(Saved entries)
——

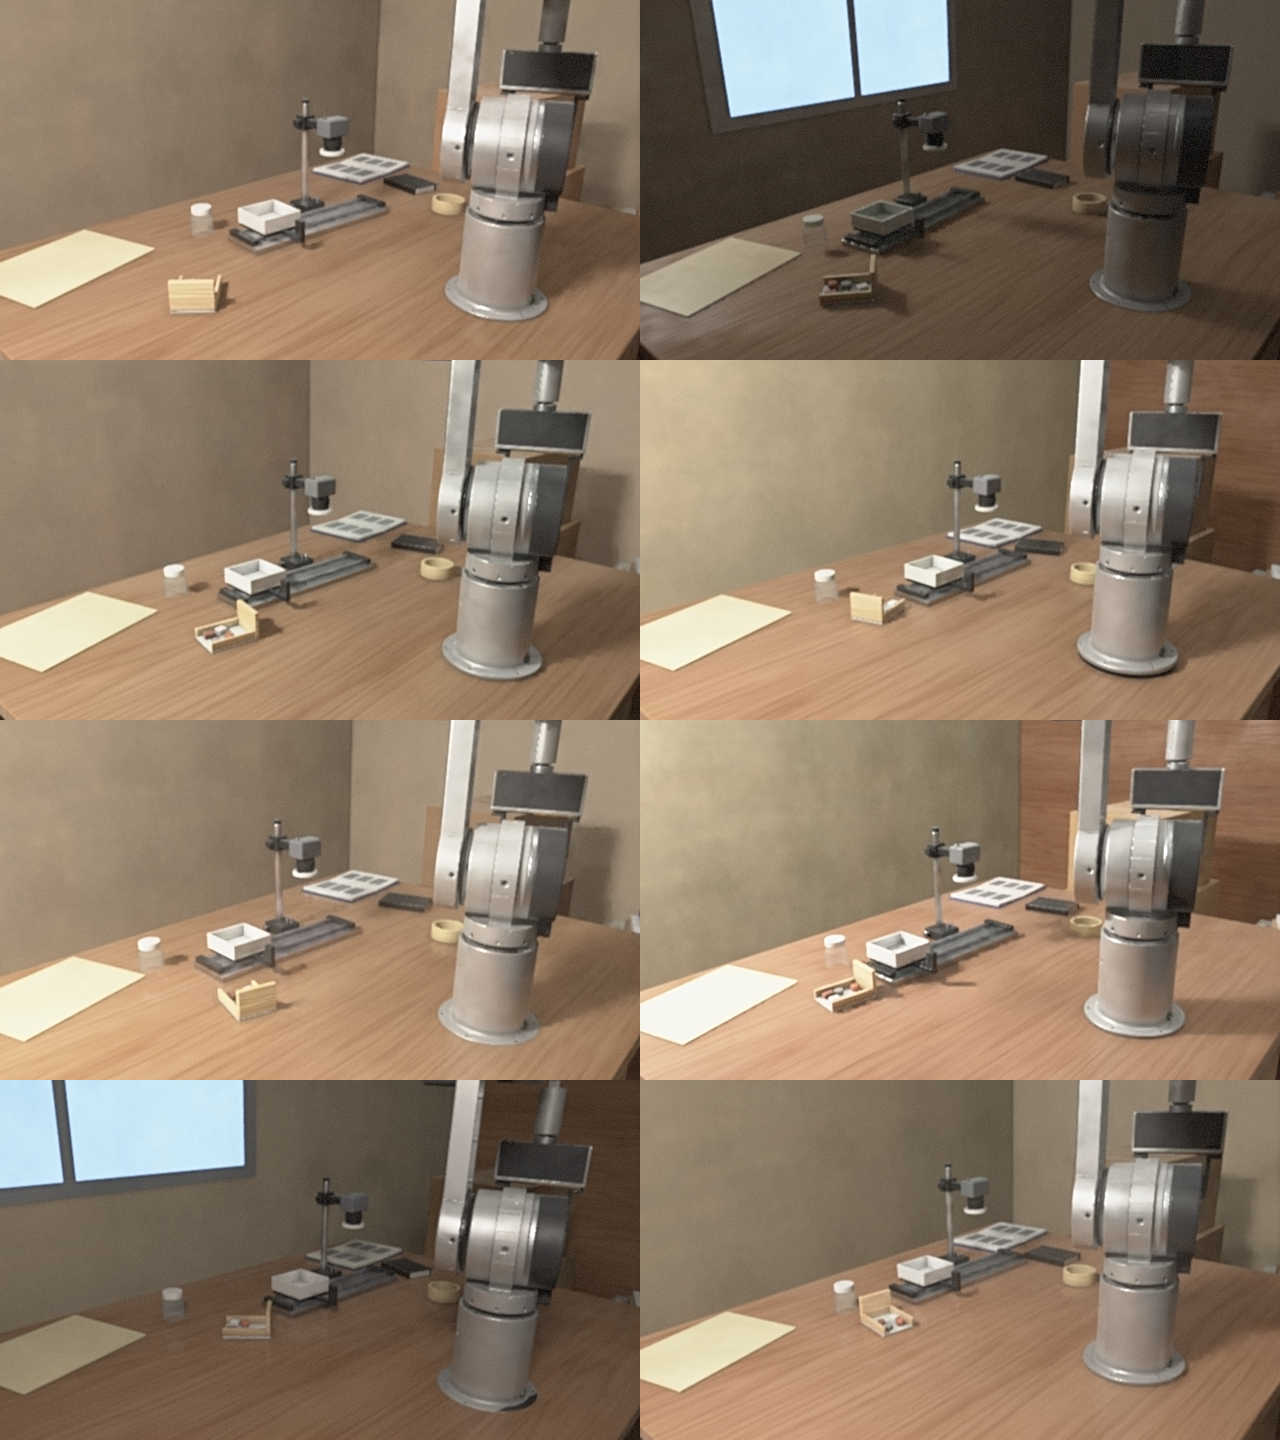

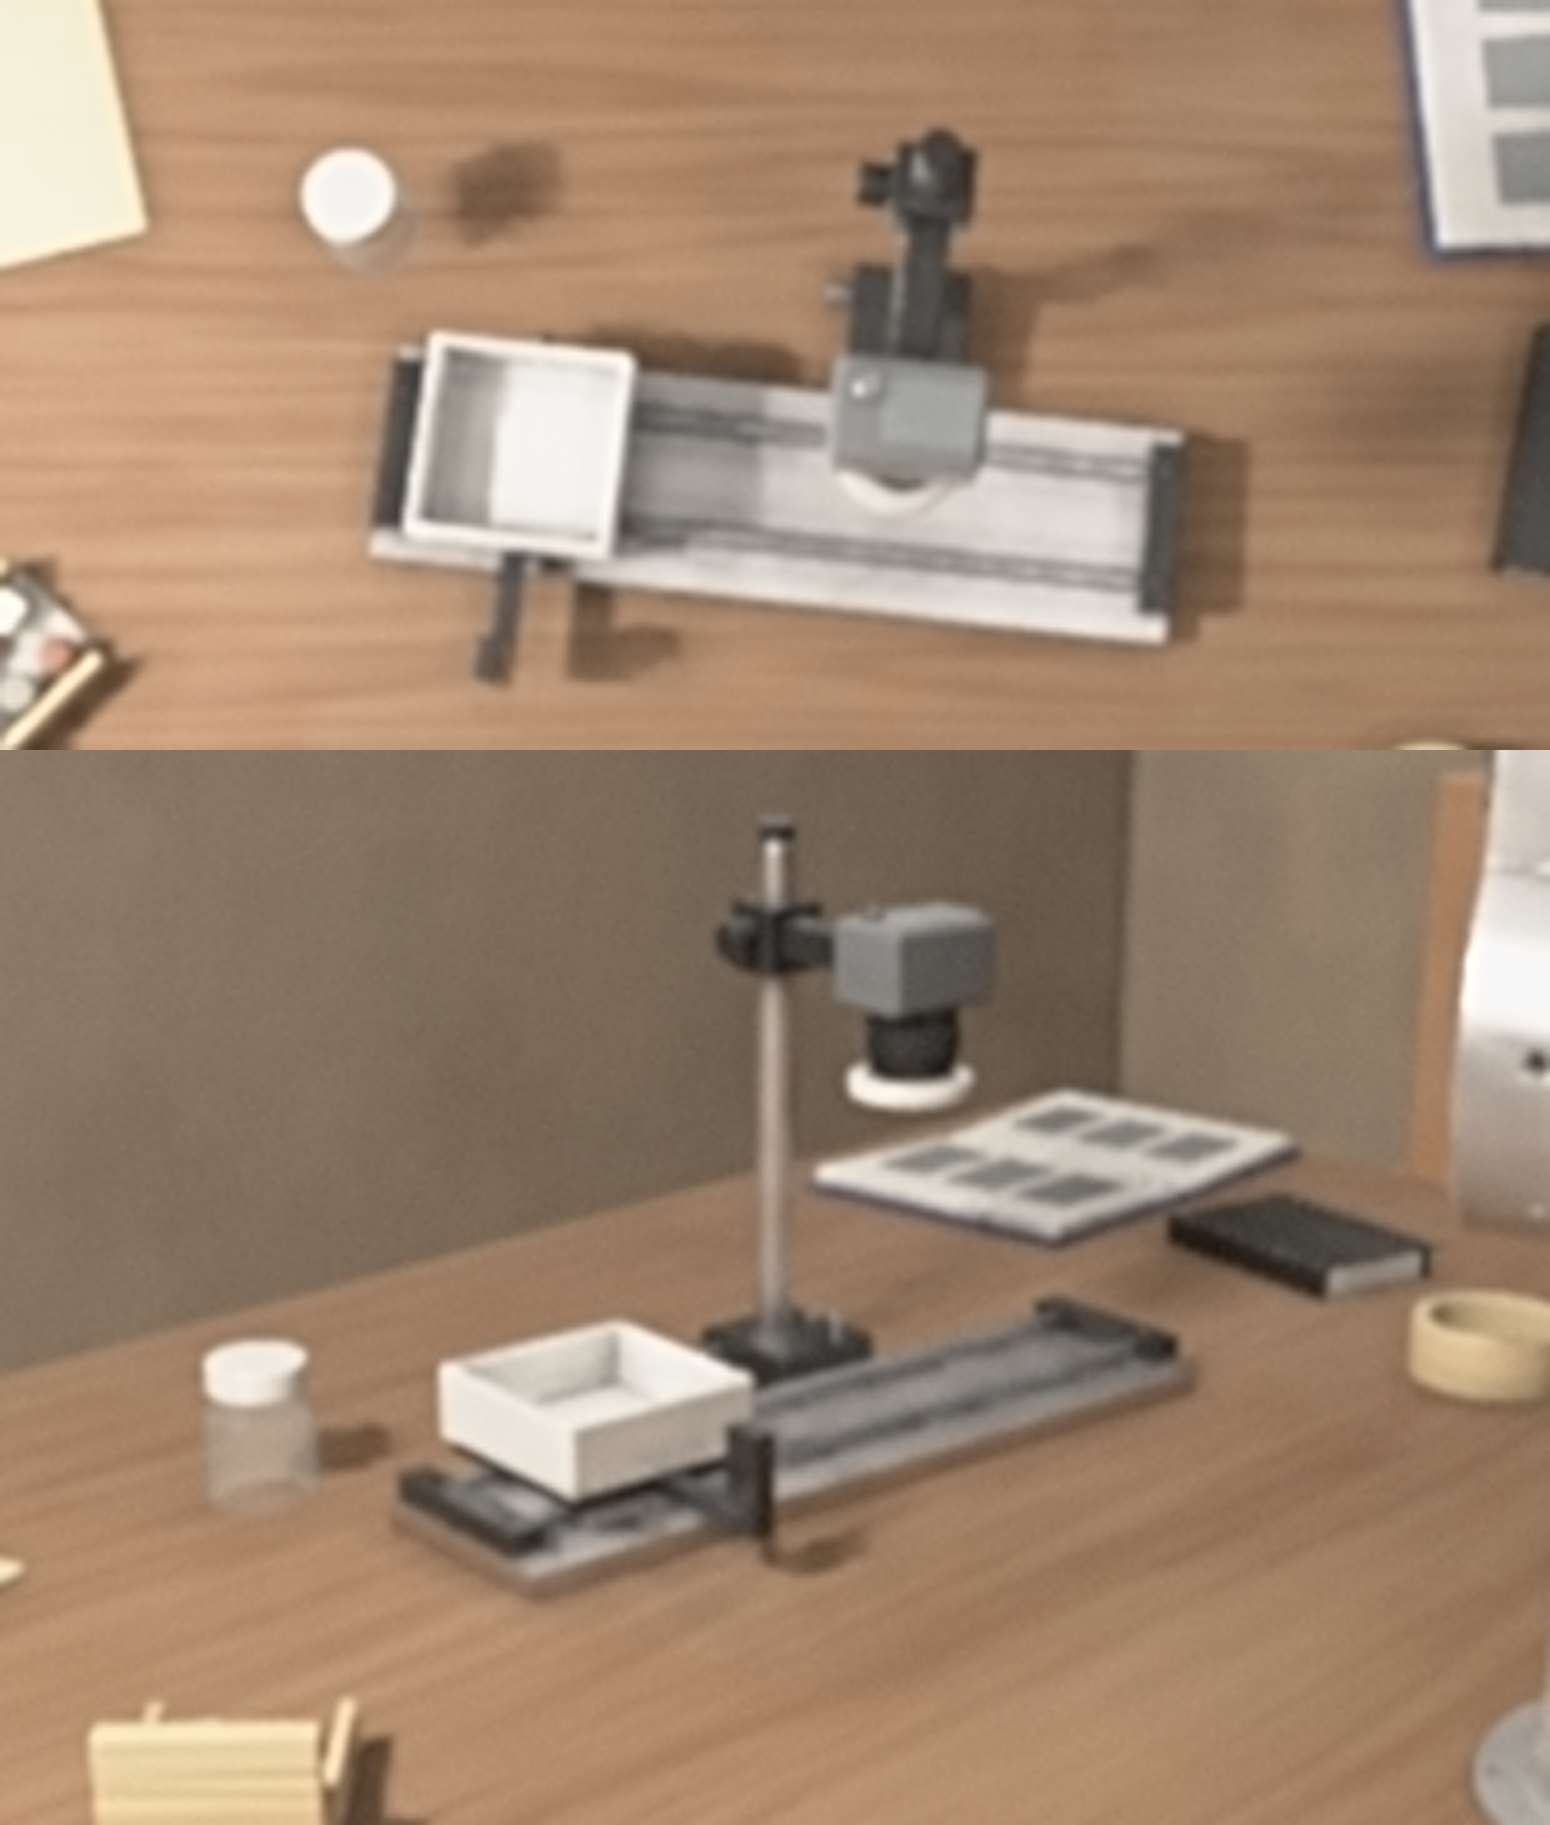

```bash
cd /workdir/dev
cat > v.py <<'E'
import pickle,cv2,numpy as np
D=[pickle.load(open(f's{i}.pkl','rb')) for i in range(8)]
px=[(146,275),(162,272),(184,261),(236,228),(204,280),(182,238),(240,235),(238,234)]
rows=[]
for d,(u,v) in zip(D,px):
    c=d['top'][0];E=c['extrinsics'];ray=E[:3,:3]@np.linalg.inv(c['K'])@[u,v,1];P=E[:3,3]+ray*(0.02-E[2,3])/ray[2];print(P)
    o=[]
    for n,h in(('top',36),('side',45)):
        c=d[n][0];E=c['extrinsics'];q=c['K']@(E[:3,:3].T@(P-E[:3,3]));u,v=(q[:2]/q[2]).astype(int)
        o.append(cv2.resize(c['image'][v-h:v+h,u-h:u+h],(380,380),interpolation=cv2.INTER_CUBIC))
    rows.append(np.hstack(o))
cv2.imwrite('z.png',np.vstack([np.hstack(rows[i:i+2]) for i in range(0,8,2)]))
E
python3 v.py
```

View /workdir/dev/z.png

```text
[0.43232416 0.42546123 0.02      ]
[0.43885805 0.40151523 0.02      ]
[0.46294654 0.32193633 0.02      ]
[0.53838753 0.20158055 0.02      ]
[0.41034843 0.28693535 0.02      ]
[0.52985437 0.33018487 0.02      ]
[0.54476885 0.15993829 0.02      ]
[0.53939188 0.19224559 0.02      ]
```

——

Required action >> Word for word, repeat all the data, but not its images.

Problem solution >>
```bash
cd /workdir/dev
cat > v.py <<'E'
import pickle,cv2,numpy as np
D=[pickle.load(open(f's{i}.pkl','rb')) for i in range(8)]
px=[(146,275),(162,272),(184,261),(236,228),(204,280),(182,238),(240,235),(238,234)]
rows=[]
for d,(u,v) in zip(D,px):
    c=d['top'][0];E=c['extrinsics'];ray=E[:3,:3]@np.linalg.inv(c['K'])@[u,v,1];P=E[:3,3]+ray*(0.02-E[2,3])/ray[2];print(P)
    o=[]
    for n,h in(('top',36),('side',45)):
        c=d[n][0];E=c['extrinsics'];q=c['K']@(E[:3,:3].T@(P-E[:3,3]));u,v=(q[:2]/q[2]).astype(int)
        o.append(cv2.resize(c['image'][v-h:v+h,u-h:u+h],(380,380),interpolation=cv2.INTER_CUBIC))
    rows.append(np.hstack(o))
cv2.imwrite('z.png',np.vstack([np.hstack(rows[i:i+2]) for i in range(0,8,2)]))
E
python3 v.py
```

View /workdir/dev/z.png

```text
[0.43232416 0.42546123 0.02      ]
[0.43885805 0.40151523 0.02      ]
[0.46294654 0.32193633 0.02      ]
[0.53838753 0.20158055 0.02      ]
[0.41034843 0.28693535 0.02      ]
[0.52985437 0.33018487 0.02      ]
[0.54476885 0.15993829 0.02      ]
[0.53939188 0.19224559 0.02      ]
```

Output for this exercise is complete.